Non-printing Colors Insist on Printing!

Shlomo Perets shlomo2 at microtype.com
Tue May 16 22:41:18 PDT 2006


Mike,

You wrote:

>I've got some text that I need to cross-reference in a TOC, but I don't want
>it to print in the document where it resides. I've been hiding it in the
>margin, with font color white. Of course, there I times that I do want to
>view the text for editing, and I have to change the color of the text to
>something visible for those times I need to read it.
>
>But I just noticed that you can define a color and set its definition  to
>"Print As: Don't Print." It sounds perfect! I could assign a color to this
>text that I could see, but it wouldn't show up in PDFs-- or so I thought. I
>created a color called "NoPrint" and assigned it as follows:
>
>Color Definition: NoPrint
>    Print As: Don't Print
>    Model: CMYK
>    C: 0
>    M: 60
>    Y: 80
>    K: 0
>    Overprint: Knock Out
>
>Despite being set to "Don't Print," when I print to PDF, the text shows up
>in PDFs and prints from the PDF, too. Aargh! How can I make non-printing
>text NOT print? Anyone else have this problem?

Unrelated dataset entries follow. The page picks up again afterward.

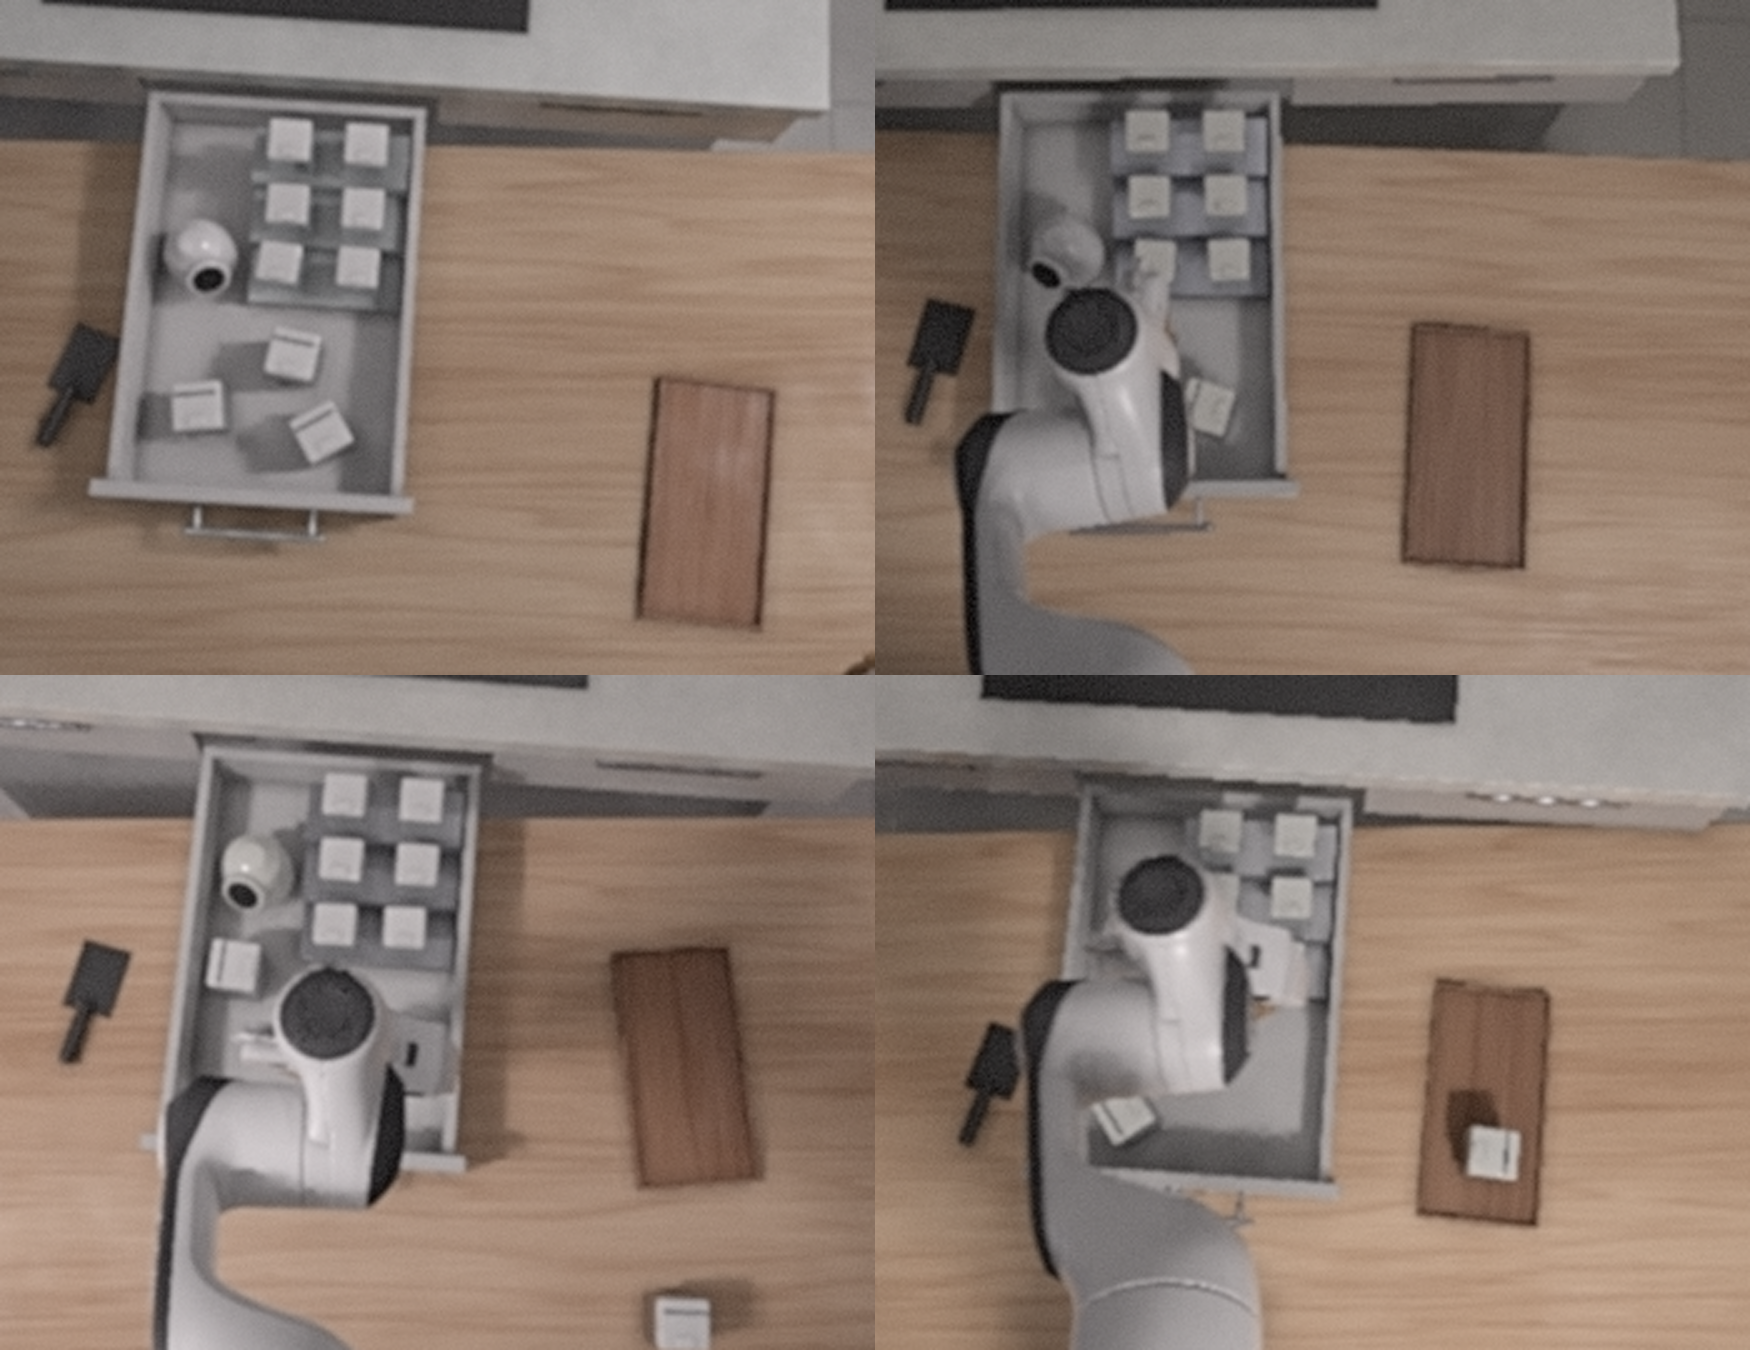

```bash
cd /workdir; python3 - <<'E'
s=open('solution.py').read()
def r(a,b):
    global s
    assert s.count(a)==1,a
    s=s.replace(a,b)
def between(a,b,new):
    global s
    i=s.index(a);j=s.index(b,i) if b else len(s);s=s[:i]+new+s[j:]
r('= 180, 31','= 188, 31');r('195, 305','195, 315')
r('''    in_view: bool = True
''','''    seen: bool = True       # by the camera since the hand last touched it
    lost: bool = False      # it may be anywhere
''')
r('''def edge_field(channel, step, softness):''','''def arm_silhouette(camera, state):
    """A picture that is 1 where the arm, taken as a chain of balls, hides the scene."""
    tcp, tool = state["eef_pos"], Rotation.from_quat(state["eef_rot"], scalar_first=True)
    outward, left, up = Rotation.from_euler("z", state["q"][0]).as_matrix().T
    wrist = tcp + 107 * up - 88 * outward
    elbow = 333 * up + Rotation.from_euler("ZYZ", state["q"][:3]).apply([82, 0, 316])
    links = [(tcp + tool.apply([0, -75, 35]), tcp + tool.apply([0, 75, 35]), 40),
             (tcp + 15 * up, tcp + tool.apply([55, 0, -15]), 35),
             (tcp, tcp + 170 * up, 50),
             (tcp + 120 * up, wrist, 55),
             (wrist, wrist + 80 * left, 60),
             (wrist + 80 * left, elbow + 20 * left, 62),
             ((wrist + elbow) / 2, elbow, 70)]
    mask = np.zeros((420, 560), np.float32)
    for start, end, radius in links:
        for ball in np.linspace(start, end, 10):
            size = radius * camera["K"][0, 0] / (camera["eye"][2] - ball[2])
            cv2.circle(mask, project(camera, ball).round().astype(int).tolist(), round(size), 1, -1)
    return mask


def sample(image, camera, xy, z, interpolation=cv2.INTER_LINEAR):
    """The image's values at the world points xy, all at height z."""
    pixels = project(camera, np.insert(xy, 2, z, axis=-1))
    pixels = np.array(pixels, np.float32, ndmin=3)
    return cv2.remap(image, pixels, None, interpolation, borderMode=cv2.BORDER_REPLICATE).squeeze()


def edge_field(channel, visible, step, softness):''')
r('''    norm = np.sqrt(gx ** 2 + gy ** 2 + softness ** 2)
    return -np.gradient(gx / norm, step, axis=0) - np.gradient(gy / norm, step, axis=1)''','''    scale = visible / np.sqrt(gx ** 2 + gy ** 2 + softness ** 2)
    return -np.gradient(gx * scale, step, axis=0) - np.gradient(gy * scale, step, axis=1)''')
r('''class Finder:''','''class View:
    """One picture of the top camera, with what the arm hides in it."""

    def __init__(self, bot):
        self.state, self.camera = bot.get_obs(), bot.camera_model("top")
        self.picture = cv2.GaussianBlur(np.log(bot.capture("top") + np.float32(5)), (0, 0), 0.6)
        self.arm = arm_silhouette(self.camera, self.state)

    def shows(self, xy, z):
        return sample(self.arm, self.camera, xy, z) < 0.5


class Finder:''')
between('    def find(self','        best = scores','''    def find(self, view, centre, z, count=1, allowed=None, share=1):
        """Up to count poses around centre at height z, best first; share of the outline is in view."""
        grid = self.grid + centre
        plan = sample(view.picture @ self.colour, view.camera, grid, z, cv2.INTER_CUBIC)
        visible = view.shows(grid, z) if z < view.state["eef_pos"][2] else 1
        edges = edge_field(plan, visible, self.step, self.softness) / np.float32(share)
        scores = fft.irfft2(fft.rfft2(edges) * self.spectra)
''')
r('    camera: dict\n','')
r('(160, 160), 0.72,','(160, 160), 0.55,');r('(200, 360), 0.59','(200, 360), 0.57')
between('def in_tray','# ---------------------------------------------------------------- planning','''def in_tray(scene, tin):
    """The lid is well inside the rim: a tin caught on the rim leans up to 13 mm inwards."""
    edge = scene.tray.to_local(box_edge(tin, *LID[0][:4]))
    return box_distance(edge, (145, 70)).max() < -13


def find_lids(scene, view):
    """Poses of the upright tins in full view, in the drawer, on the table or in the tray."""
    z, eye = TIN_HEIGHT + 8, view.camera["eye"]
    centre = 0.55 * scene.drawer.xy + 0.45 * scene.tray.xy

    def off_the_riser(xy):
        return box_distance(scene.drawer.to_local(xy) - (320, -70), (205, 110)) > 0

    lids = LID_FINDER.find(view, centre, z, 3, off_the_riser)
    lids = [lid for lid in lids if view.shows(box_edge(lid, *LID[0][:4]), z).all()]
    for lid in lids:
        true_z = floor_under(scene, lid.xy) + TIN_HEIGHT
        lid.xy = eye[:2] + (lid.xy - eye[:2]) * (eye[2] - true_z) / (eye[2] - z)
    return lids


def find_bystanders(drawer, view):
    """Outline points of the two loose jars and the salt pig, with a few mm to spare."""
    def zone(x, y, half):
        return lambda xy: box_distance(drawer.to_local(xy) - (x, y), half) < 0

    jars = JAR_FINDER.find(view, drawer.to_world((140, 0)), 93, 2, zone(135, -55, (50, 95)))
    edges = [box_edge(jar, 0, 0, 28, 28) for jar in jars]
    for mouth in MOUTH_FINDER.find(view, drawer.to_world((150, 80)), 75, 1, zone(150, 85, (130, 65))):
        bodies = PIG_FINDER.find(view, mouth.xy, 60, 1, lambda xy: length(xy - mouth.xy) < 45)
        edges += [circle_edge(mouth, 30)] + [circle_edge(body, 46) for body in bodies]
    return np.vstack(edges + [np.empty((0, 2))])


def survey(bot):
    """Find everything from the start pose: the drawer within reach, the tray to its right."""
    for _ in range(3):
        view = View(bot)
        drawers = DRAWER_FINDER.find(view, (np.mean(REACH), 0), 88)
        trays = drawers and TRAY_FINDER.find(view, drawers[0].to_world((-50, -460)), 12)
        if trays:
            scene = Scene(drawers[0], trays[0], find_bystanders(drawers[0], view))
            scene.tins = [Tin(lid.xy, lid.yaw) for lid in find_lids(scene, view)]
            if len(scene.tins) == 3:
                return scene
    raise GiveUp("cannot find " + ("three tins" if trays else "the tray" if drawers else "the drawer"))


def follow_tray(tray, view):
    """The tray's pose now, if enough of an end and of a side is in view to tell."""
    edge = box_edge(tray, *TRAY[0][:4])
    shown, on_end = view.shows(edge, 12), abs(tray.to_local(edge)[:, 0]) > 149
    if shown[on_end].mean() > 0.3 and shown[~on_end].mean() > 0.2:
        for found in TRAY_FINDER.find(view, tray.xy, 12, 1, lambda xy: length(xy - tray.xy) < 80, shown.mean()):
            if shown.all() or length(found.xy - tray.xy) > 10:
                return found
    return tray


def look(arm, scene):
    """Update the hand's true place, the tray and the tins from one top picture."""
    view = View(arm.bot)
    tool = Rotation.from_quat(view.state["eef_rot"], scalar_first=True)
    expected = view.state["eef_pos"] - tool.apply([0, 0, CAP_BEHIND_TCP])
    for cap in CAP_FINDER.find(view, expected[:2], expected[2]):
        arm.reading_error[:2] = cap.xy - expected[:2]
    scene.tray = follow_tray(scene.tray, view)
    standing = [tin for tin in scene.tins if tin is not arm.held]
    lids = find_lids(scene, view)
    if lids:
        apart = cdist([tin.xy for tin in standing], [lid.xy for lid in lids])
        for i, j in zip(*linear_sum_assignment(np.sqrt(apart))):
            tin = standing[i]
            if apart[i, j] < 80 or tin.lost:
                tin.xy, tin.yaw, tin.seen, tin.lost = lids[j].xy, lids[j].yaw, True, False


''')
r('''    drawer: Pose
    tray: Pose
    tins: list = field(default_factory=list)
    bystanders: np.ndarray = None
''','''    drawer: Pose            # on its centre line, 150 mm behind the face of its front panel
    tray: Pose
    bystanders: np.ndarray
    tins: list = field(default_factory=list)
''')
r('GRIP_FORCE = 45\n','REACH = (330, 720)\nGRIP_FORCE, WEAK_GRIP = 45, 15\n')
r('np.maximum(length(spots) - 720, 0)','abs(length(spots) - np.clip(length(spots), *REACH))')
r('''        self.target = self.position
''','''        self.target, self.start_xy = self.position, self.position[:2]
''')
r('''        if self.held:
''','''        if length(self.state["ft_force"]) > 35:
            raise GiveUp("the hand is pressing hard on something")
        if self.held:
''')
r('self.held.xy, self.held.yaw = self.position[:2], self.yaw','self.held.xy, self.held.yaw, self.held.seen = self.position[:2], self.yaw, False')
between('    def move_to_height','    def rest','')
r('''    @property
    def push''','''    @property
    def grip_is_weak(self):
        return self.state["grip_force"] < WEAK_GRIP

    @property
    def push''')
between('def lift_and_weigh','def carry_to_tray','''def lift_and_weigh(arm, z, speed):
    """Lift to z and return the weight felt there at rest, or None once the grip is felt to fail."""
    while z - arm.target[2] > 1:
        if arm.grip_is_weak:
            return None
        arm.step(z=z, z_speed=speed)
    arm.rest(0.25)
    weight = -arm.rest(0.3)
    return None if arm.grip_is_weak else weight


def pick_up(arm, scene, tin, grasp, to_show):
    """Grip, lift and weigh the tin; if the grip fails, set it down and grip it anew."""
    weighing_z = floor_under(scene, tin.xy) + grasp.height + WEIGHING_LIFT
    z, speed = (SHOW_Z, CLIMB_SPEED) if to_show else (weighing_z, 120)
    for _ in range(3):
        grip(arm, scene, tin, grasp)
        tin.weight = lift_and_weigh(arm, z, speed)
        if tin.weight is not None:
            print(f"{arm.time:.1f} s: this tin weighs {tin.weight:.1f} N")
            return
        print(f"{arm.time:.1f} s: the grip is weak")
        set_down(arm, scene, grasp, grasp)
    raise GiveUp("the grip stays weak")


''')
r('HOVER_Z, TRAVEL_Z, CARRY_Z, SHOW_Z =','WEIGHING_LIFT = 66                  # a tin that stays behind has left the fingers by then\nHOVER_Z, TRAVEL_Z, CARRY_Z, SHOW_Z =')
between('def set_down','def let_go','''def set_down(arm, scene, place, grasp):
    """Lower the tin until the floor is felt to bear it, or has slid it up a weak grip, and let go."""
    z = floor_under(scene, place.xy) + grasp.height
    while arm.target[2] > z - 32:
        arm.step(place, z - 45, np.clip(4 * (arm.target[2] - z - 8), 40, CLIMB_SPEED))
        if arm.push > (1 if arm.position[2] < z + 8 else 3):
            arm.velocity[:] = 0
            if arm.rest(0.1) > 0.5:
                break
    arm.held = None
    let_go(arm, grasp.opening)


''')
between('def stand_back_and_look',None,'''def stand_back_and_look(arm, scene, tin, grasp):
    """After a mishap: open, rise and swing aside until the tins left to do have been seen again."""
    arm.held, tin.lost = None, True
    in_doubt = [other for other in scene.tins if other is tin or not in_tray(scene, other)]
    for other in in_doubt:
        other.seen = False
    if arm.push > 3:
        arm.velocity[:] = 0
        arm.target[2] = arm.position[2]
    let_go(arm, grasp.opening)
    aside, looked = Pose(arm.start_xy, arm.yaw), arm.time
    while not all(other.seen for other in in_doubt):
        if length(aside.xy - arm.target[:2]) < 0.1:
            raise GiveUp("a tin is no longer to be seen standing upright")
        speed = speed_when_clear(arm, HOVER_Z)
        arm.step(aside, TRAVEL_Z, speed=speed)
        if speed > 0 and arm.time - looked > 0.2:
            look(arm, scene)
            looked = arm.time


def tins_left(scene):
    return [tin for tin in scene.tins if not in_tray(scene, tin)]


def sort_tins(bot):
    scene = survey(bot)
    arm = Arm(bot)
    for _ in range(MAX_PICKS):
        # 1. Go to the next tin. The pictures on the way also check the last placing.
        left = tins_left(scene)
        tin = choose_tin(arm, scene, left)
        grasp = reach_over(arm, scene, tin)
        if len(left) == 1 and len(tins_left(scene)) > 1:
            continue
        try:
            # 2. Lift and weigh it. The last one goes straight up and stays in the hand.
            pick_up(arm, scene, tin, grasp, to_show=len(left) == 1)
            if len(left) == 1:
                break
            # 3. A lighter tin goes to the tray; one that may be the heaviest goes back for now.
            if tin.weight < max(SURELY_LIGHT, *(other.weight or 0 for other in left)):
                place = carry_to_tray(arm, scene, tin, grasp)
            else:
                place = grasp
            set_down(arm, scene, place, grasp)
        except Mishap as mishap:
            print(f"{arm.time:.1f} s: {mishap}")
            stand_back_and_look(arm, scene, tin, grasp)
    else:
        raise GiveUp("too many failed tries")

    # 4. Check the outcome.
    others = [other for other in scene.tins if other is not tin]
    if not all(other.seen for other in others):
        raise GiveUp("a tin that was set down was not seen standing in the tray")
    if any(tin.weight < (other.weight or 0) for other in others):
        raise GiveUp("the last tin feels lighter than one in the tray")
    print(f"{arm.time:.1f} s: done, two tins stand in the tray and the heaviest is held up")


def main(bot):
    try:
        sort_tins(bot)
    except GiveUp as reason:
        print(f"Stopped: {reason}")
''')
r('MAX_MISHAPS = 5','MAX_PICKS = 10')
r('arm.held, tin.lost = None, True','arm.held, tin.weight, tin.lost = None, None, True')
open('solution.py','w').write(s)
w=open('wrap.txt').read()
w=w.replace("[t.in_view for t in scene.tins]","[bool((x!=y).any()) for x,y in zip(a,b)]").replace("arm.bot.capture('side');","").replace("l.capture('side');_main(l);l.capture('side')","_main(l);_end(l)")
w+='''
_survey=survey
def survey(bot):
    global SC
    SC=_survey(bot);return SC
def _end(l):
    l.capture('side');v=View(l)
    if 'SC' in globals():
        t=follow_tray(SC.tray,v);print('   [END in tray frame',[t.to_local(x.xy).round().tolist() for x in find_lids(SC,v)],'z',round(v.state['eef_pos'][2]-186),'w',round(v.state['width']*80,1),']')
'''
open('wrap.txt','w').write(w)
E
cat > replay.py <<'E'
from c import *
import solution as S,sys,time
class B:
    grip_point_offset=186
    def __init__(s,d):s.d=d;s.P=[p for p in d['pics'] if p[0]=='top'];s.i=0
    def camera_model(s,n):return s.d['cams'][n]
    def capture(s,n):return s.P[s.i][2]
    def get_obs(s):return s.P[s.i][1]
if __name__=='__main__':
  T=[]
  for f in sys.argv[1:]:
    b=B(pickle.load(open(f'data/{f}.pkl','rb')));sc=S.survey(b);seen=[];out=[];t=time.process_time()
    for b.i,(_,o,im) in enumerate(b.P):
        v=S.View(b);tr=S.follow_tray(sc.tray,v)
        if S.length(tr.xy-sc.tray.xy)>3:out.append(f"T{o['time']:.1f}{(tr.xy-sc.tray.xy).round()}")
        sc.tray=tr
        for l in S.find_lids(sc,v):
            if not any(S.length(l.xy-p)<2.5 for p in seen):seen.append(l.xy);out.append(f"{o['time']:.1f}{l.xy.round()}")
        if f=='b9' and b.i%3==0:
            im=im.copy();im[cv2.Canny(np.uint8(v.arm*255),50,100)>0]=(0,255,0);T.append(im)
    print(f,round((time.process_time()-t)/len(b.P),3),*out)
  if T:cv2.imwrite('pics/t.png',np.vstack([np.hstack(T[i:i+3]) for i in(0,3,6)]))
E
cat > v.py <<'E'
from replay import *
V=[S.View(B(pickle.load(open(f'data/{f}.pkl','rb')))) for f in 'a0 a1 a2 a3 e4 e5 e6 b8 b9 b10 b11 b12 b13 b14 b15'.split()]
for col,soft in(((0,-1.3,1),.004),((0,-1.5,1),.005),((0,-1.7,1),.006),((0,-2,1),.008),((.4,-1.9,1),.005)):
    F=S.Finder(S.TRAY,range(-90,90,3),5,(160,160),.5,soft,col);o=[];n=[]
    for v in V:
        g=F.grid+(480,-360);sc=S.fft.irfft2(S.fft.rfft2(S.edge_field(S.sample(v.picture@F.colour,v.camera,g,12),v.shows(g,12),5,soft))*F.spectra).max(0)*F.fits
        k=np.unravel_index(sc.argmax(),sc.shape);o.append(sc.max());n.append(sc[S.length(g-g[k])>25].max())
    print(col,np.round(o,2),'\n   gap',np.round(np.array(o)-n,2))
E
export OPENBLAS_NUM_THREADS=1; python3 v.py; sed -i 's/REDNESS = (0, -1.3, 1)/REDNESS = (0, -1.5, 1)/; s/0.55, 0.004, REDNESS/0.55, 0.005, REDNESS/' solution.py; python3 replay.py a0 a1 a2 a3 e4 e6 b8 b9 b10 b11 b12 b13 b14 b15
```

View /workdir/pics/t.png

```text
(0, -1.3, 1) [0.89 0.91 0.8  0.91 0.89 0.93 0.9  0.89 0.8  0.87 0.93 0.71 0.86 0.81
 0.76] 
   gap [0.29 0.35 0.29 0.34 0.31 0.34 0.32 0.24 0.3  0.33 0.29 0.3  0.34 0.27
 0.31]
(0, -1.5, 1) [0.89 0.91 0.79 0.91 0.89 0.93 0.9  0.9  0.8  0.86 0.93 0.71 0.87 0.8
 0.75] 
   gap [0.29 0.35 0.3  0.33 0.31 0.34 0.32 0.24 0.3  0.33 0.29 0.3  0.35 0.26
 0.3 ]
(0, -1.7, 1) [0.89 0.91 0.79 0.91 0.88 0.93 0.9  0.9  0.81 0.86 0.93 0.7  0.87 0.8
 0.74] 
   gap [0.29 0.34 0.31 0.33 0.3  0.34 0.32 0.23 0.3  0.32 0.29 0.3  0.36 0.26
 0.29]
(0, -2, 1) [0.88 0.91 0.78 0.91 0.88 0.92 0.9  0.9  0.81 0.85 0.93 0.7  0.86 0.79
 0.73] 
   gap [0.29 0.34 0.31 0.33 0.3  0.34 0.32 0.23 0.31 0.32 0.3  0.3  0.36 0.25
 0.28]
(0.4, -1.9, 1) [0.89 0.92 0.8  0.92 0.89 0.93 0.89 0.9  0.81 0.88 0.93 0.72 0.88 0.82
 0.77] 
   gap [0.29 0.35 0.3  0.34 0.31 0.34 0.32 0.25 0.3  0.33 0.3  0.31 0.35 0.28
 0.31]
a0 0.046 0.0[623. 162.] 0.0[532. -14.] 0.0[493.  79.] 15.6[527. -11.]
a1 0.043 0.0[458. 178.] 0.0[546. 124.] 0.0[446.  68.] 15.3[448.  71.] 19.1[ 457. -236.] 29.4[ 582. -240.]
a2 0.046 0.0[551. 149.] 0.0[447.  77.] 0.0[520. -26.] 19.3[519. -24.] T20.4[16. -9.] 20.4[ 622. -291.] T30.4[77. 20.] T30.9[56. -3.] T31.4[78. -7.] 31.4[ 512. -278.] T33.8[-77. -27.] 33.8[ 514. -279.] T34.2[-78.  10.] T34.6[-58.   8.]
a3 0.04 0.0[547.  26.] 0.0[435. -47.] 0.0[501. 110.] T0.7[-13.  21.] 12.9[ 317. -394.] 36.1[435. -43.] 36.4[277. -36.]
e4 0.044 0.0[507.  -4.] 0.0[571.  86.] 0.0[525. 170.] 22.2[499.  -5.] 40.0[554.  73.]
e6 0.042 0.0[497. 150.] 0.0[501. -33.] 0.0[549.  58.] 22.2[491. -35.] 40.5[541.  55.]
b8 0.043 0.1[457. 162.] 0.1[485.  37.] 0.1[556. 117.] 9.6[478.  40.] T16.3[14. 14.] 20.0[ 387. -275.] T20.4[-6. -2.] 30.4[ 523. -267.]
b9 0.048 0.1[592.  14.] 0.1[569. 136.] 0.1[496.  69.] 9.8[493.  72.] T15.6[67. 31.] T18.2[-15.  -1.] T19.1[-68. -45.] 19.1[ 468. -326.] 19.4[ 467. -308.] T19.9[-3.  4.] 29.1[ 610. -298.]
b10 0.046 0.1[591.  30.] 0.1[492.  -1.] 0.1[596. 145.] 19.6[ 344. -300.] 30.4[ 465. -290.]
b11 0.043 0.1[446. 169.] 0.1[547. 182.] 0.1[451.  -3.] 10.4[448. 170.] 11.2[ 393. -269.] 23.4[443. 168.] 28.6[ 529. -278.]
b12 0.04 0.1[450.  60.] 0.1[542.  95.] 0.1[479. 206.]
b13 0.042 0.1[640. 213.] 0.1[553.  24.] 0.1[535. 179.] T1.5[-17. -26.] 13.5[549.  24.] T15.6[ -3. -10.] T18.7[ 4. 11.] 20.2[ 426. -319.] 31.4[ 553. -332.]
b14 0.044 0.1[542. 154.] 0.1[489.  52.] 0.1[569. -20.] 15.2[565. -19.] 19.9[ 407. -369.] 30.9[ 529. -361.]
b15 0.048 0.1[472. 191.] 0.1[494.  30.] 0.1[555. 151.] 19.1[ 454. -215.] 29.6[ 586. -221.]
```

The "Don't Print" setting in a color definition specifically relates
to printing color separations from FrameMaker. Colors defined as
"Don't Print" do not appear on any printed plate when printing
to color plates, but will print otherwise.

You can suppress specific colors from being displayed and printed
can be done through "Color Views", but this will requires toggling
from one view to another to show/hide the specific colors
(eg view #6 shows all colors, view #1 hides the 'NoPrint' color).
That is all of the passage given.